2. A teacher wants to investigate whether there is a difference between male and female students in the amount of time they spend studying for statistics. The table below shows the amount of time students spend studying statistics each week. The amounts of time spent studying are normally distributed.
Male Female
27 25
25 29
19 18
10 23
16 20
17 15
15 19
a. What statistical test should be used to analyze the data?
b. Is this a one- or two tailed test?
c. Identify H0 and Ha for this study.
d. Conduct the appropriate analysis. Should H0 be rejected?
Try an independent groups t-test. This will be a two-tailed test because the problem is just asking if there is a difference, which could be in either direction.
Ho: µ1 = µ2 -->population means are equal
Ha: µ1 does not equal µ2 -->population means are not equal
I hope this will help get you started.
a. The appropriate statistical test to analyze the data would be an independent samples t-test. This test compares the means of two independent groups to determine if there is a significant difference between them.
b. This is a two-tailed test. We are testing whether there is a difference between male and female students in the amount of time they spend studying statistics. We want to see if there is a significant difference in either direction.
c. H0 (null hypothesis): There is no difference between male and female students in the amount of time they spend studying statistics.
Ha (alternative hypothesis): There is a difference between male and female students in the amount of time they spend studying statistics.
d.
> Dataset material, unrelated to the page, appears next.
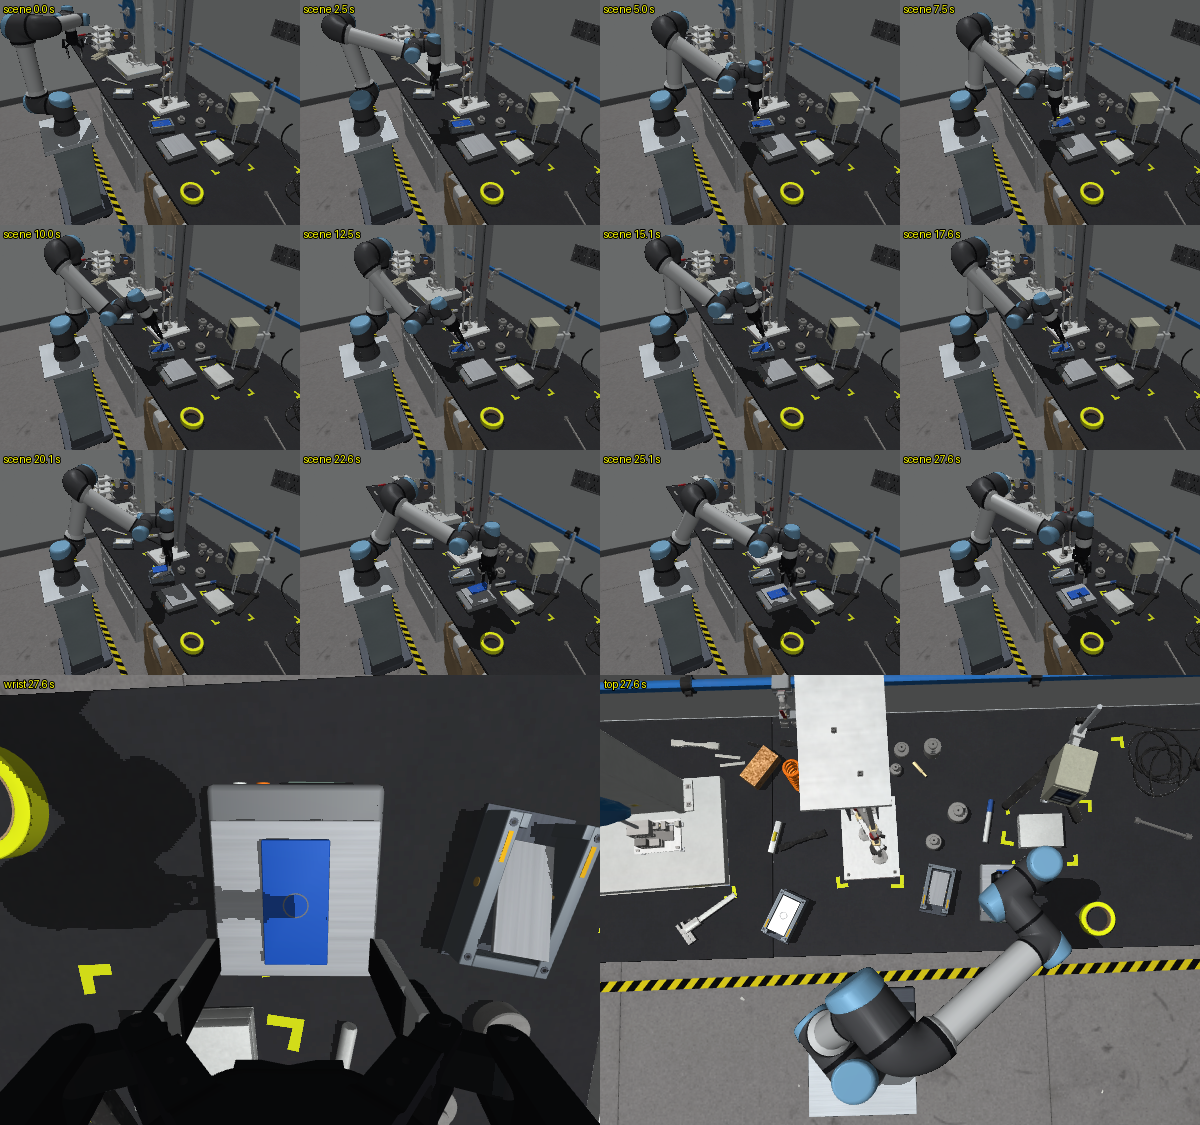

To conduct the independent samples t-test, you would calculate the mean and standard deviation for each group (male and female), calculate the t-statistic, and compare it to the critical value from the t-distribution at the desired significance level (e.g., alpha = 0.05). If the calculated t-value is greater than the critical value, you would reject the null hypothesis (H0) and conclude that there is a significant difference between male and female students in the amount of time spent studying statistics.